Abstract. Biological soil crusts (biocrusts) are predicted to be
sensitive to the increased temperature and altered precipitation associated
with climate change. We assessed the effects of these factors on soil carbon
dioxide (CO2) balance in biocrusted soils using a sequence of
manipulations over a 9-year period. We warmed biocrusted soils by 2 and,
later, by 4 ∘C to better capture updated forecasts of future
temperature at a site on the Colorado Plateau, USA. We also watered soils to
alter monsoon-season precipitation amount and frequency and had plots that
received both warming and altered precipitation treatments. Within treatment
plots, we used 20 automated flux chambers to monitor net soil exchange (NSE)

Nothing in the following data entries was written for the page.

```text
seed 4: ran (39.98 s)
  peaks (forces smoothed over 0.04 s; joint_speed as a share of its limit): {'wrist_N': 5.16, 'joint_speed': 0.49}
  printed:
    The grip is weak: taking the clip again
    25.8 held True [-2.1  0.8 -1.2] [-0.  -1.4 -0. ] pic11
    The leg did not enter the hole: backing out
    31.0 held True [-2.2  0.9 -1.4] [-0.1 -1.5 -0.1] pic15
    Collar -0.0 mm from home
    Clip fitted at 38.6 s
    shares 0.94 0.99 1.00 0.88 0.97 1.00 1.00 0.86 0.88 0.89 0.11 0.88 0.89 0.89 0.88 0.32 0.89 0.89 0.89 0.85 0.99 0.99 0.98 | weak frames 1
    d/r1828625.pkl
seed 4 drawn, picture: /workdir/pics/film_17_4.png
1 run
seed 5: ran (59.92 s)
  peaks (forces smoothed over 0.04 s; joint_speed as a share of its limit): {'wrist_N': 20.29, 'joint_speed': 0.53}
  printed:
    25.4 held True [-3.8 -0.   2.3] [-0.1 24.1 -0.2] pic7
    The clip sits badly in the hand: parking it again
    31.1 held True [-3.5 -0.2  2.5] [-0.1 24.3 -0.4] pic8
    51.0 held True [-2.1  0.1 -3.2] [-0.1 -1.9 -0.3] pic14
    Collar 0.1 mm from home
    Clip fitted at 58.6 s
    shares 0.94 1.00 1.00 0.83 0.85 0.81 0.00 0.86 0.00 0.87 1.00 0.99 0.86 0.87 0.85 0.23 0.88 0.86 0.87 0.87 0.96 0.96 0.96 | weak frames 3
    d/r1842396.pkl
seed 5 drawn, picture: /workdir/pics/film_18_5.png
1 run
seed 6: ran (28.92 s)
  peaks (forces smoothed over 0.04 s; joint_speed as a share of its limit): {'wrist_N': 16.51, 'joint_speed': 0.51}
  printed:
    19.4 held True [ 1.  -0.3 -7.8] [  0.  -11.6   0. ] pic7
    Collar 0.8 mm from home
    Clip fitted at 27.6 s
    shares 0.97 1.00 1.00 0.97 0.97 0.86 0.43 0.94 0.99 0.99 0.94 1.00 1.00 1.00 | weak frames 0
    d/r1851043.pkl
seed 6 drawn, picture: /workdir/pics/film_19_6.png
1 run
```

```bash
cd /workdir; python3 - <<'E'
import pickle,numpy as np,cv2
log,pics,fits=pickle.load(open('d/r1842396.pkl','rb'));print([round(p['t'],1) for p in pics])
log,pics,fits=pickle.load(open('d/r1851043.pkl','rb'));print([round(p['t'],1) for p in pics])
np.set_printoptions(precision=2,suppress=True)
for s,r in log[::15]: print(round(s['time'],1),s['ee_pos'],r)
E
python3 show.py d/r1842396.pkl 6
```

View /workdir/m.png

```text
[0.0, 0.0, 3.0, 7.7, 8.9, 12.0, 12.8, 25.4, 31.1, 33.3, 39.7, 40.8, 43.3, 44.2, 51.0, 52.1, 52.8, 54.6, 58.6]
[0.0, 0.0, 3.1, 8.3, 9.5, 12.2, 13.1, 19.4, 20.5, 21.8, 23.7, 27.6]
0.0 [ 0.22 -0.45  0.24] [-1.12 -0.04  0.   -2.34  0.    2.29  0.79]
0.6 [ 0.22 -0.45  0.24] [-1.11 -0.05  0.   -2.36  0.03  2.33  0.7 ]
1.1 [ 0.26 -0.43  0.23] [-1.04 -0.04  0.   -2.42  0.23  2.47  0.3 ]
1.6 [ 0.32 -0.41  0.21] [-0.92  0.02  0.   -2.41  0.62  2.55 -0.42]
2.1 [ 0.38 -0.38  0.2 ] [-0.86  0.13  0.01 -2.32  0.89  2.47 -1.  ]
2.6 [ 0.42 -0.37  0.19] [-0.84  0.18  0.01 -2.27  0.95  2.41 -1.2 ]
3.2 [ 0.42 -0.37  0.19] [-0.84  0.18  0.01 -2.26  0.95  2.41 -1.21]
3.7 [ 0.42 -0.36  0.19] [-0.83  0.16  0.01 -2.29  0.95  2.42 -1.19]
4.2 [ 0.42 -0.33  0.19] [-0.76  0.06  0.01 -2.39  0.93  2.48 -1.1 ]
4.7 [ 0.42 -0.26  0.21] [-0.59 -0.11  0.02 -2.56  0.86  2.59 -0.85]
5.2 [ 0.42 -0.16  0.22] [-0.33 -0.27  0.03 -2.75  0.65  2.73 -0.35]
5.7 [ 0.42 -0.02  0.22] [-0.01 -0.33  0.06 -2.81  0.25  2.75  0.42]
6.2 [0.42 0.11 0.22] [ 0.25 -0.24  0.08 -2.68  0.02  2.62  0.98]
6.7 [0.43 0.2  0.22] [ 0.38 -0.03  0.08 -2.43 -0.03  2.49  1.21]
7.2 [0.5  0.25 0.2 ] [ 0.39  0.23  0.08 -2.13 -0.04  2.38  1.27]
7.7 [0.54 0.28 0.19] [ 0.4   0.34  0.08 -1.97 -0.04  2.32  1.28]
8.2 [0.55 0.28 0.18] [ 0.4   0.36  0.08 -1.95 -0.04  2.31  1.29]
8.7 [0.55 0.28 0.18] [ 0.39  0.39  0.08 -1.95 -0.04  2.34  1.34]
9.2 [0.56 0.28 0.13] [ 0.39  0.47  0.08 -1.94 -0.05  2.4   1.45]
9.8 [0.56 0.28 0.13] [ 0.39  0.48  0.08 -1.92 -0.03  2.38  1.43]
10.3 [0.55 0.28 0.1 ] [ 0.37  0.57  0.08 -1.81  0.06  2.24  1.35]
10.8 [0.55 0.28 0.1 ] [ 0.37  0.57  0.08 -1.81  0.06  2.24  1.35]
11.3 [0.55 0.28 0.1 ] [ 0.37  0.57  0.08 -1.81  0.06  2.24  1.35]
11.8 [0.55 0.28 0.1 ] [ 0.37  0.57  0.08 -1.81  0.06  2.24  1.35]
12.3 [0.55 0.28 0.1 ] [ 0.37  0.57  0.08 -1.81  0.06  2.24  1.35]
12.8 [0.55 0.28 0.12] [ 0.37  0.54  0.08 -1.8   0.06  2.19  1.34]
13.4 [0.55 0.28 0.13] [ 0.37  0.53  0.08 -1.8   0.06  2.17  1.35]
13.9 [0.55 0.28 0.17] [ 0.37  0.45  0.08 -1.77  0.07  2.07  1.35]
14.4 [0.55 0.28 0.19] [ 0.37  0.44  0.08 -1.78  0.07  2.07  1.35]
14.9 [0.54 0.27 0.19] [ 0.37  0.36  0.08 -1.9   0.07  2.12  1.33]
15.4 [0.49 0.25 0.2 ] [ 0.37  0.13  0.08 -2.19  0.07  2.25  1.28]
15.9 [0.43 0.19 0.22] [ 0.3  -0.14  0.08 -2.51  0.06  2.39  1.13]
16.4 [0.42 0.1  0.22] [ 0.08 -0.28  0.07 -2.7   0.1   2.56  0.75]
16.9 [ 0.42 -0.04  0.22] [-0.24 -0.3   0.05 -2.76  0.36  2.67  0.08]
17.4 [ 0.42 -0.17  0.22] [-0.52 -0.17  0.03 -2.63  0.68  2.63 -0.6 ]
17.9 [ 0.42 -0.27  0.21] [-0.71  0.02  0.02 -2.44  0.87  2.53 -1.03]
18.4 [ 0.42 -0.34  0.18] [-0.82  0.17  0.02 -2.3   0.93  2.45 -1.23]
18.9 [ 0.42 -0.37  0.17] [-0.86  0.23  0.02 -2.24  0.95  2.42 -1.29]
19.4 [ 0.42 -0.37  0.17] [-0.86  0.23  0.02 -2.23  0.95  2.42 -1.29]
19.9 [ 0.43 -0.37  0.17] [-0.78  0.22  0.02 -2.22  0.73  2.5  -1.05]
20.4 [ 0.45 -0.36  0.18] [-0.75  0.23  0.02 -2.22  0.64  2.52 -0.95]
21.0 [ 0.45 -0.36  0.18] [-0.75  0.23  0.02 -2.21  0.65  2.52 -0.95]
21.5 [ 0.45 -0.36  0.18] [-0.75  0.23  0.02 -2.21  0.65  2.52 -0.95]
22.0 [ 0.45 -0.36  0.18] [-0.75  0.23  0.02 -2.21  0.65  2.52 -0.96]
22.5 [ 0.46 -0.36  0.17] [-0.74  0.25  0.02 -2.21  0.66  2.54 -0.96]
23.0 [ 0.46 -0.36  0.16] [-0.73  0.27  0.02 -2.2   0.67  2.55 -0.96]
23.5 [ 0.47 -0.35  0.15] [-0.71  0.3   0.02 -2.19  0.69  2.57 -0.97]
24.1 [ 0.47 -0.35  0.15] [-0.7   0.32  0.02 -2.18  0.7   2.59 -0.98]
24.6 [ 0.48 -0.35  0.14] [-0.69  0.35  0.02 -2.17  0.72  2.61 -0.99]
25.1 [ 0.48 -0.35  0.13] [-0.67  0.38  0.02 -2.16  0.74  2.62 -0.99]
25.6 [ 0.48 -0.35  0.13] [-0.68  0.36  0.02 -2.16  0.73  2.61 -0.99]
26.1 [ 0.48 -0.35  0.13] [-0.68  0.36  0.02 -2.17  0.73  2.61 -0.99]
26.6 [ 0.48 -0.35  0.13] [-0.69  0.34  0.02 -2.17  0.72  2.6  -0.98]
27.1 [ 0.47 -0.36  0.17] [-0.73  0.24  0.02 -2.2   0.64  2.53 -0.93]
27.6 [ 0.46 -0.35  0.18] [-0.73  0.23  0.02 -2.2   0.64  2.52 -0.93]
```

of CO2 hourly, first in 2006–2007 and then again in 2013–2014, for a
total of 39 months. Net CO2 efflux from biocrusted soils in the warming
treatment increased a year after the experiment began (2006–2007). However,
after 9 years and even greater warming (4 ∘C), results were more
mixed, with a reversal of the increase in 2013 (i.e., controls showed higher
net CO2 efflux than treatment plots) and with similarly high rates in
all treatments during 2014, a wet year. Over the longer term, we saw
evidence of reduced photosynthetic capacity of the biocrusts in response to
both the temperature and altered precipitation treatments. Patterns in
biocrusted soil CO2 exchange under experimentally altered climate
suggest that (1) warming stimulation of CO2 efflux was diminished later
in the experiment, even in the face of greater warming; and (2) treatment
effects on CO2 flux patterns were likely driven by changes in biocrust
species composition and by changes in root respiration due to vascular plant
responses.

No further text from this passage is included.